17.3 Neither party may assign any of its rights or obligations hereunder, whether by operation of law or otherwise, without the other party’s prior written consent (not to be unreasonably withheld); provided, however, either party may assign this Agreement in its entirety (together with all Order Forms), without the other party’s consent to its Affiliate or in connection with a merger, acquisition, corporate reorganization, or sale of all or substantially all of its assets. Notwithstanding the foregoing, if a party is acquired by, sells substantially all of its assets to, or undergoes a change of control in favor of, a direct competitor of the other party, then such other party may terminate this Agreement upon written notice. In the event of such a termination, We will refund to You any prepaid fees allocable to the remainder of the Terms of all subscriptions for the period after the effective date of such termination. Subject to the foregoing, this Agreement will bind and inure to the benefit of the parties, their respective successors and permitted assigns.
17.4 Relationship of the Parties.

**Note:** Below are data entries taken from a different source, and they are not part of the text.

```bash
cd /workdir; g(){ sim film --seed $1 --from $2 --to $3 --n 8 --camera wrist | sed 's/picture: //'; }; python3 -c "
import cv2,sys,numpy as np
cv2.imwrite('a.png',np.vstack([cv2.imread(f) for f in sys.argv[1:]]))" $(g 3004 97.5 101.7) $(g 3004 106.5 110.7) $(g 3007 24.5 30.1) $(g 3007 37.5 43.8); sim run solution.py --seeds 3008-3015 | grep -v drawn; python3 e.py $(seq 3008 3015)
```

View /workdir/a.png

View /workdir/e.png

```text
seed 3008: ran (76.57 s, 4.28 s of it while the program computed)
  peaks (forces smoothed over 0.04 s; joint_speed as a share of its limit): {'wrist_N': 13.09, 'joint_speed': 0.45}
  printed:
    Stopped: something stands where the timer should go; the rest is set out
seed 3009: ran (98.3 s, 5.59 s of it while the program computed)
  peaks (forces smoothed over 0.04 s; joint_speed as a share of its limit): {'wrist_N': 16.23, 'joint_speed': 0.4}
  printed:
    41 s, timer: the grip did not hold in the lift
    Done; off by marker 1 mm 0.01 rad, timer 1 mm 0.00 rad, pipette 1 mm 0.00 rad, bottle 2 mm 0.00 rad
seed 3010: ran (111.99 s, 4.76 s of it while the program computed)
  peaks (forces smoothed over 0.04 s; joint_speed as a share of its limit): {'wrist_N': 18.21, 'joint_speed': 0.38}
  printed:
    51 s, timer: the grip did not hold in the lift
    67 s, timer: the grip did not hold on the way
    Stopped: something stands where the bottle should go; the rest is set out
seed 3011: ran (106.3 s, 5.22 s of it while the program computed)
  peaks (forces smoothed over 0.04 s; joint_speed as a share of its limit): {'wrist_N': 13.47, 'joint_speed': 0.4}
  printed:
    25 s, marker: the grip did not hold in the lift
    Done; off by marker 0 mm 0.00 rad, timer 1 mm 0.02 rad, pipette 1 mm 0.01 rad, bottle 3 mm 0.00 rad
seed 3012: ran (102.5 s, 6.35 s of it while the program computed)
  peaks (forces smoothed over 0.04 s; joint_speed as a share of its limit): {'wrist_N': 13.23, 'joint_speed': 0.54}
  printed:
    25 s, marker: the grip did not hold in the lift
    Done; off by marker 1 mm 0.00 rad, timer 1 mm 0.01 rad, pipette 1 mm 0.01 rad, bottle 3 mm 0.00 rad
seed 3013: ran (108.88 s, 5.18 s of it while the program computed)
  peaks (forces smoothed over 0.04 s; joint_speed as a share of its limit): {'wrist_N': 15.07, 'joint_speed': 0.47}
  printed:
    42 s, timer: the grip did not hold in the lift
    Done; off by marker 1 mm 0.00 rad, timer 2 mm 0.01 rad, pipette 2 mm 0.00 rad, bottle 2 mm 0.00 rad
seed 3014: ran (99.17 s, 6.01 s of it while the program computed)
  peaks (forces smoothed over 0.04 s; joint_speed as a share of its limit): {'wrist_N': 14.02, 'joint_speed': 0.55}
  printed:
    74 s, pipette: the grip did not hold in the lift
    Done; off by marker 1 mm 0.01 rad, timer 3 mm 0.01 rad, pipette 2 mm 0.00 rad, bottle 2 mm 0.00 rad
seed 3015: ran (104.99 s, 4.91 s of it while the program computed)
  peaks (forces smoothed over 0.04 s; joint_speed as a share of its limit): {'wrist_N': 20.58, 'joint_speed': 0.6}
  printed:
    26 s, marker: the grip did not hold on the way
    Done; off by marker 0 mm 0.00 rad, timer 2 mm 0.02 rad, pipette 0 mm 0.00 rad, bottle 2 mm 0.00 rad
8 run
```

The parties are independent contractors. This Agreement does not create a partnership, franchise, joint venture, agency, fiduciary or employment relationship between the parties; and You shall not represent to the contrary, whether expressly, by implication, appearance or otherwise.
17.5 Third-Party Beneficiaries. There are no third-party beneficiaries under this Agreement.
17.6 Failure of either Party to exercise or enforce any provision of or any of its rights under the Agreement shall not be deemed a waiver of future enforcement of that or any other provision or right.
17.7 If any term, condition or provision of this Agreement is held to be invalid, unenforceable or illegal in whole or in part for any reason, that provision shall be enforced to the maximum extent permissible so as to affect the intent of the parties. The validity and enforceability of the remaining terms, conditions or provisions, or portions of them, shall not be affected.